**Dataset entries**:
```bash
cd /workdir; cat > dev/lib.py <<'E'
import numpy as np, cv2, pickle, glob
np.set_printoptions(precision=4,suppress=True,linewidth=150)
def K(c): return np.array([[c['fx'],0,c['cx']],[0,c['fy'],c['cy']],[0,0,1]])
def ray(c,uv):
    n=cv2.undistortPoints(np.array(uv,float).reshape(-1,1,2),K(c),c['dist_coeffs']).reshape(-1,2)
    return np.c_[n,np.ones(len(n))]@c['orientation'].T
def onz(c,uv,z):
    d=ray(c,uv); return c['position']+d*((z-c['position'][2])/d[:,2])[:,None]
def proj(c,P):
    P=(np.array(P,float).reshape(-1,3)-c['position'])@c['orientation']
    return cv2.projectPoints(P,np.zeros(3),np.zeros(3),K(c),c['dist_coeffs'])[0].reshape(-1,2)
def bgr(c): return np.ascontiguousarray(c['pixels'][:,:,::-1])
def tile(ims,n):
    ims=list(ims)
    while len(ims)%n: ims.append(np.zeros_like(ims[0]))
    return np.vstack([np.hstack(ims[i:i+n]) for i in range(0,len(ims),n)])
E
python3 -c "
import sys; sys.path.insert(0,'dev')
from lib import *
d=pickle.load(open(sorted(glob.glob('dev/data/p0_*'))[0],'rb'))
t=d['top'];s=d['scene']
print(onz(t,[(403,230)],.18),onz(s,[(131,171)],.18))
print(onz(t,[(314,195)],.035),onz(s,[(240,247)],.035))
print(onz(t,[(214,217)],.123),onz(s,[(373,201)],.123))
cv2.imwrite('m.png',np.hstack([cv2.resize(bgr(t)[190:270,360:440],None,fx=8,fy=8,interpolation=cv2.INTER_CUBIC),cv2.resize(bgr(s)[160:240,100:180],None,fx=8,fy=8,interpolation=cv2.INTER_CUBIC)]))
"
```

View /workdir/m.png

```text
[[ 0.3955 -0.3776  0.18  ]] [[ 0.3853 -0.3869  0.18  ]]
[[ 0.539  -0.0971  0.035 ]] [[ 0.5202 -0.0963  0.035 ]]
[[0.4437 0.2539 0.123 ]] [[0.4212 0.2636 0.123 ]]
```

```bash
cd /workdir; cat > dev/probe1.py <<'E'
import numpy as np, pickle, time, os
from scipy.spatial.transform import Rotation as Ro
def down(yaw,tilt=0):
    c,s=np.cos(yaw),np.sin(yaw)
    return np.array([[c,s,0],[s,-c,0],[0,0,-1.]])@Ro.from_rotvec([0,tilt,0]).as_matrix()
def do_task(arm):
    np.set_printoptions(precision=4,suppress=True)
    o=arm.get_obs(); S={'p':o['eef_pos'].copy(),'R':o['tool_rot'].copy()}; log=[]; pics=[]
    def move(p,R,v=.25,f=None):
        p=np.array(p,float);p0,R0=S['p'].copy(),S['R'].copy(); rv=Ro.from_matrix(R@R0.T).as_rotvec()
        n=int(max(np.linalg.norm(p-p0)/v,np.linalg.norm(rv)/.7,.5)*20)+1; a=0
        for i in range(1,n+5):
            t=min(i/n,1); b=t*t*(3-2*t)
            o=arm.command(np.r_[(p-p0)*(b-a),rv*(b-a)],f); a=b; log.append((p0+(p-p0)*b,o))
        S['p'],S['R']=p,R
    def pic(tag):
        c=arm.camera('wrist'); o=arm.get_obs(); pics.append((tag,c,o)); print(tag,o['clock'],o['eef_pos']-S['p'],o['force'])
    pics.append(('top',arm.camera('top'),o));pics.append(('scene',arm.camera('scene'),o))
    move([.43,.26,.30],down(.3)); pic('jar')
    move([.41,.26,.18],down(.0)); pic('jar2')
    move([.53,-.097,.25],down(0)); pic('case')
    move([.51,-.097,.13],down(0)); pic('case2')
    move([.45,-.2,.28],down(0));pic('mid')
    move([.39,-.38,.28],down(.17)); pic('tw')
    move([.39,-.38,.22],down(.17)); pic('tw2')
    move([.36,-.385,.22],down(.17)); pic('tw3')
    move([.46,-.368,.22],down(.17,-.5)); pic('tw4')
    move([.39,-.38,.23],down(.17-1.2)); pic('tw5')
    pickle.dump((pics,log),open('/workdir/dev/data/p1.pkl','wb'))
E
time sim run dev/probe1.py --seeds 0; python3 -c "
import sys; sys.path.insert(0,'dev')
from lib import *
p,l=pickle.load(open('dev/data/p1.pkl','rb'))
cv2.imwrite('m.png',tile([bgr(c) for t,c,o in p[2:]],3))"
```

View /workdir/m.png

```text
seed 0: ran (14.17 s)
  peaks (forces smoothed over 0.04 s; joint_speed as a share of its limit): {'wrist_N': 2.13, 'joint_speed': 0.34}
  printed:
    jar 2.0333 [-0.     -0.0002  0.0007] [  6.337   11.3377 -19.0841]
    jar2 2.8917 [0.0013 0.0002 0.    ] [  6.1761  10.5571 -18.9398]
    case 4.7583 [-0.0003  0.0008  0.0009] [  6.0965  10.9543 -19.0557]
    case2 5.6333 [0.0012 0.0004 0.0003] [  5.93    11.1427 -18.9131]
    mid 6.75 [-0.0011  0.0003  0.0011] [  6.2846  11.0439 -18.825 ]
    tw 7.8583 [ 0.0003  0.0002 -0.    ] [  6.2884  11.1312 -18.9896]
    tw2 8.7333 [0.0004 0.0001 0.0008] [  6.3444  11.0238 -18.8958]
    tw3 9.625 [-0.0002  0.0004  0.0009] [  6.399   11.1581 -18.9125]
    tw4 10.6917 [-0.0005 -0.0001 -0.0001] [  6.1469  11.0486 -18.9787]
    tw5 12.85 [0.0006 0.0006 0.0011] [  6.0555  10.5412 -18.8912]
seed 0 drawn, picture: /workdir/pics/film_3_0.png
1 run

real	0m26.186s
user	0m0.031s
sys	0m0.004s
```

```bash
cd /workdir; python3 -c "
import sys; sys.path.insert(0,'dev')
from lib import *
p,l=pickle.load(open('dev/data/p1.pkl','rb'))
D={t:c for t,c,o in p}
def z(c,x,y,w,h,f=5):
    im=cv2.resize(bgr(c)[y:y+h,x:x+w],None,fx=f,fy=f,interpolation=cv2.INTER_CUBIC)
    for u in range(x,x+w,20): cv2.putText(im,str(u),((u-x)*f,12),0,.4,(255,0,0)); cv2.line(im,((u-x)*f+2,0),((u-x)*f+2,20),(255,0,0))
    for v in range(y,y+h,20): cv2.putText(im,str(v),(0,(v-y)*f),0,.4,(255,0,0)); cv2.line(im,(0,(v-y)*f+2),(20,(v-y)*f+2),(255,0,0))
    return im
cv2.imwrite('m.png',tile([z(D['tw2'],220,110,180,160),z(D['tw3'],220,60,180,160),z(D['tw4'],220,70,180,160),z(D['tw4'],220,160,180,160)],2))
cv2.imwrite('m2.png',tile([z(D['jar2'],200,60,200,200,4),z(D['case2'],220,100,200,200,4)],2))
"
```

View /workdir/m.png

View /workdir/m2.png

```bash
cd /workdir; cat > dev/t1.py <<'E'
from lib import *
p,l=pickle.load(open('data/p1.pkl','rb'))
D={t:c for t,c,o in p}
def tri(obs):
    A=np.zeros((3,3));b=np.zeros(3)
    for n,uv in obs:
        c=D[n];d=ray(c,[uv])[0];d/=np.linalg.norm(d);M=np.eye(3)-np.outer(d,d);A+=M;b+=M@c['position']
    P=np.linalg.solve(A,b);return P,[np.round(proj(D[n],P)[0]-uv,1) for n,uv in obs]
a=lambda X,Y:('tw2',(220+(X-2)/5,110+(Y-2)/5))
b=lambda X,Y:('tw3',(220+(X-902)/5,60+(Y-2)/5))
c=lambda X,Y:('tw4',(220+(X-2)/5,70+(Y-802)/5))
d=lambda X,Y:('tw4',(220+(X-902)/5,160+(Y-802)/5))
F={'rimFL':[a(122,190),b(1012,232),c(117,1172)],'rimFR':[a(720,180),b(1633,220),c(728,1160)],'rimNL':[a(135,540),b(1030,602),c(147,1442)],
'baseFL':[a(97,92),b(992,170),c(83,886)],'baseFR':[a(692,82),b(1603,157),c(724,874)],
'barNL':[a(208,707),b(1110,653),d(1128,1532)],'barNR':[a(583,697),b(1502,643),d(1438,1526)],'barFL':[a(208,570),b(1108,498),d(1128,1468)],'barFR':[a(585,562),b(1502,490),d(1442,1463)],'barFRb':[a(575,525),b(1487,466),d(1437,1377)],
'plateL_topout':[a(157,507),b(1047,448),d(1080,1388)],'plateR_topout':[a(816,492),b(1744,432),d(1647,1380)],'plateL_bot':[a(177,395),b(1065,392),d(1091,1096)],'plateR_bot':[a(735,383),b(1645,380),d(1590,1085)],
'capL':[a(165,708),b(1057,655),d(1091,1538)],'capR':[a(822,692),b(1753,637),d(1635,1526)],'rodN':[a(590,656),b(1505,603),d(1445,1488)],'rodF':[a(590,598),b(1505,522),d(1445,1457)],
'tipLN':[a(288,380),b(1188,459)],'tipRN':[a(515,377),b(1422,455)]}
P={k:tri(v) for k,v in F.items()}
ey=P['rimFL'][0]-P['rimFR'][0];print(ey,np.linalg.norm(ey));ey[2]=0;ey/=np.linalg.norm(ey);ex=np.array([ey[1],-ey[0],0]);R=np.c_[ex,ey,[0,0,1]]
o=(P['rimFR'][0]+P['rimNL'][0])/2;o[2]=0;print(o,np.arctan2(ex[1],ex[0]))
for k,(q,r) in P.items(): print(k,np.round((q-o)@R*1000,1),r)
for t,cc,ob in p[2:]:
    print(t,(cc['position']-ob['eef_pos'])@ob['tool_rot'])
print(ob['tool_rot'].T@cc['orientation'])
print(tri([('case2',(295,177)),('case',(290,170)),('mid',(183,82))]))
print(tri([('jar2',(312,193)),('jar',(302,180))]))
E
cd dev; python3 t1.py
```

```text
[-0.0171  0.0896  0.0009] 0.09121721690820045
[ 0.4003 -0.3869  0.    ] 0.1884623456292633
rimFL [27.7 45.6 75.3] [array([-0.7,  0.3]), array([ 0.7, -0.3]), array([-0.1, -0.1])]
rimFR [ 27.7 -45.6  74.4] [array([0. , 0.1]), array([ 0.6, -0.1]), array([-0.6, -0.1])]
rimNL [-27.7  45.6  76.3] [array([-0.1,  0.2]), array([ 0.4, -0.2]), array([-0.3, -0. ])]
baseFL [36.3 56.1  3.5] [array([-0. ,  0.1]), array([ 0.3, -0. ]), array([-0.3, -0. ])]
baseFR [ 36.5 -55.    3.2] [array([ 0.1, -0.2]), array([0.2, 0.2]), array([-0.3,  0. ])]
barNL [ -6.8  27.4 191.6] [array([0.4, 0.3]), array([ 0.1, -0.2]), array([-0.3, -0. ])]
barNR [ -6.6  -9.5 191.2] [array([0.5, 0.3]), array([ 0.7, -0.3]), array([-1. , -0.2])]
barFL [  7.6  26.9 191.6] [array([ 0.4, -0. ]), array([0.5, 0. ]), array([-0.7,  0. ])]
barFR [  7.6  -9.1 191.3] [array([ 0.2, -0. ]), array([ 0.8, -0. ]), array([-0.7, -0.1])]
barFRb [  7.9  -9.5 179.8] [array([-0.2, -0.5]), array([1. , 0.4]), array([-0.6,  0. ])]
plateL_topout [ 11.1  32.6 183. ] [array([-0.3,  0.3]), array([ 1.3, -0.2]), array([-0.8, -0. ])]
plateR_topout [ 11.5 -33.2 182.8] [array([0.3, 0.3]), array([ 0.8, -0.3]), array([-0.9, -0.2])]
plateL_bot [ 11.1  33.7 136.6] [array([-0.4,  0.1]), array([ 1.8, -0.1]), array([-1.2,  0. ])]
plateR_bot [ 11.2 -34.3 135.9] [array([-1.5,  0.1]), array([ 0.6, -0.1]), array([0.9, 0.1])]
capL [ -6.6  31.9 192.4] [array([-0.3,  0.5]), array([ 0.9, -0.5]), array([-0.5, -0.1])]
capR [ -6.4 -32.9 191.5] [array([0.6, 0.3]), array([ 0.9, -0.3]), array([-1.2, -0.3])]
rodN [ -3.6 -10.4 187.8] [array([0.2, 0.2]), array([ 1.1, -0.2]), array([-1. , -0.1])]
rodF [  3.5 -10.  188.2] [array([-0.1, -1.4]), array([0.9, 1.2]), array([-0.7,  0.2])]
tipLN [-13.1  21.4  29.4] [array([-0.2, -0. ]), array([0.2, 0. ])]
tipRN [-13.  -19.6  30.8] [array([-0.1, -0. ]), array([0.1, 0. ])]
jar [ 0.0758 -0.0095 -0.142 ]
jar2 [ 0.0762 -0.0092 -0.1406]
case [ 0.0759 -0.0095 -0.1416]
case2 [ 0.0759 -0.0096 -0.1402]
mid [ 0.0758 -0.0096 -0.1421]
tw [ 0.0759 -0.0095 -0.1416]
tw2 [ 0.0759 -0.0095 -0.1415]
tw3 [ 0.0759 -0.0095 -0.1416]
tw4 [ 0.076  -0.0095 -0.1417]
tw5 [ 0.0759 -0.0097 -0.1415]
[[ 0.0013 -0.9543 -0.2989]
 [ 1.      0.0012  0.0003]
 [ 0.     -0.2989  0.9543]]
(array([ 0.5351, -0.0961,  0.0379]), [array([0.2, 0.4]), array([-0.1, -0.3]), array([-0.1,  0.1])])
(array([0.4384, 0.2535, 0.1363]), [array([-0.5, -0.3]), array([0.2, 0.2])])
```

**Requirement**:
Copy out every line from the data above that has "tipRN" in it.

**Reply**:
'tipLN':[a(288,380),b(1188,459)],'tipRN':[a(515,377),b(1422,455)]}
tipRN [-13.  -19.6  30.8] [array([-0.1, -0. ]), array([0.1, 0. ])]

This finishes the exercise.